La Turquie perd donc ainsi d’un seul coup les trois quarts de son territoire européen ; il ne lui reste que des provinces pauvres, peu fertiles et peu peuplées qu’il lui sera impossible de gouverner, et plus impossible encore de défendre. Constantinople ne communiquera plus avec la Thessalie et l’Albanie que par une route d’étapes qui traversera la Bulgarie, soustraite à l’autorité du sultan.
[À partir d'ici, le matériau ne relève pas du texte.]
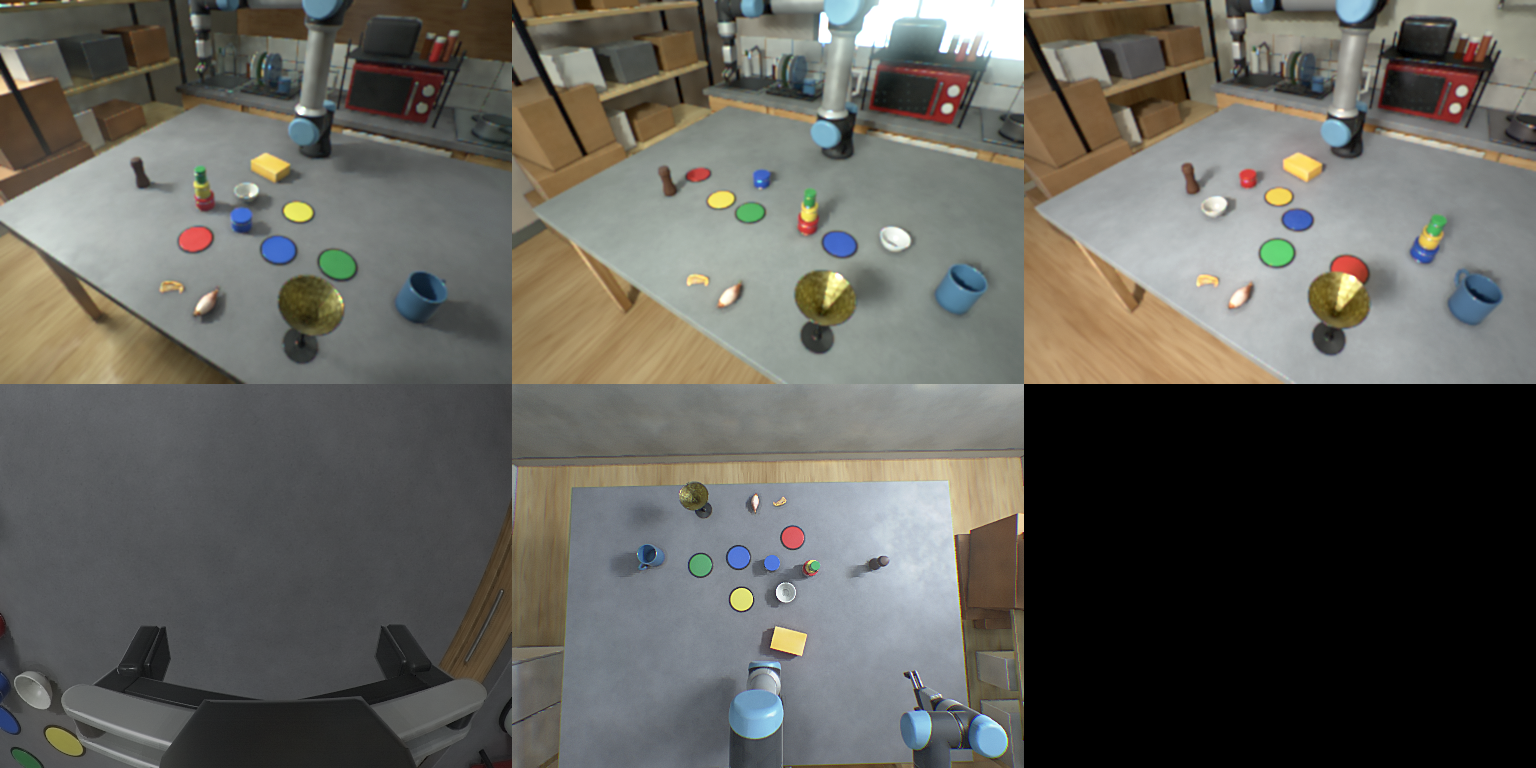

Comme les nouvelles frontières stipulées en faveur de la Servie et du Monténégro arrivent presque à se toucher, l’Albanie ne communiquera, à son tour, avec la Bosnie et l’Herzégovine qu’à travers le territoire monténégrin ou le territoire serbe, à moins qu’on ne réussisse à établir une route en suivant la crête des montagnes qui sépareront les deux nouveaux états, route qui demeurerait du reste à la merci des anciens vassaux du sultan. Si cette délimitation monstrueuse devenait définitive, la Turquie d’Europe resterait divisée en trois tronçons séparés les uns des autres et n’ayant de communication indépendante que par mer. Qu’une révolte vînt à éclater dans une province, les mouvemens des troupes turques seraient subordonnés au bon vouloir de quelqu’une des nouvelles principautés, peut-être de celle qui aurait fomenté l’insurrection ou qui espérerait en profiter, et toute répression pourrait être rendue impossible. On peut donc dire, sans être taxé d’exagération, que l’extension donnée à la future principauté bulgare a eu pour objet de préparer et même de rendre inévitable à bref délai le complet effacement de la domination musulmane en Europe.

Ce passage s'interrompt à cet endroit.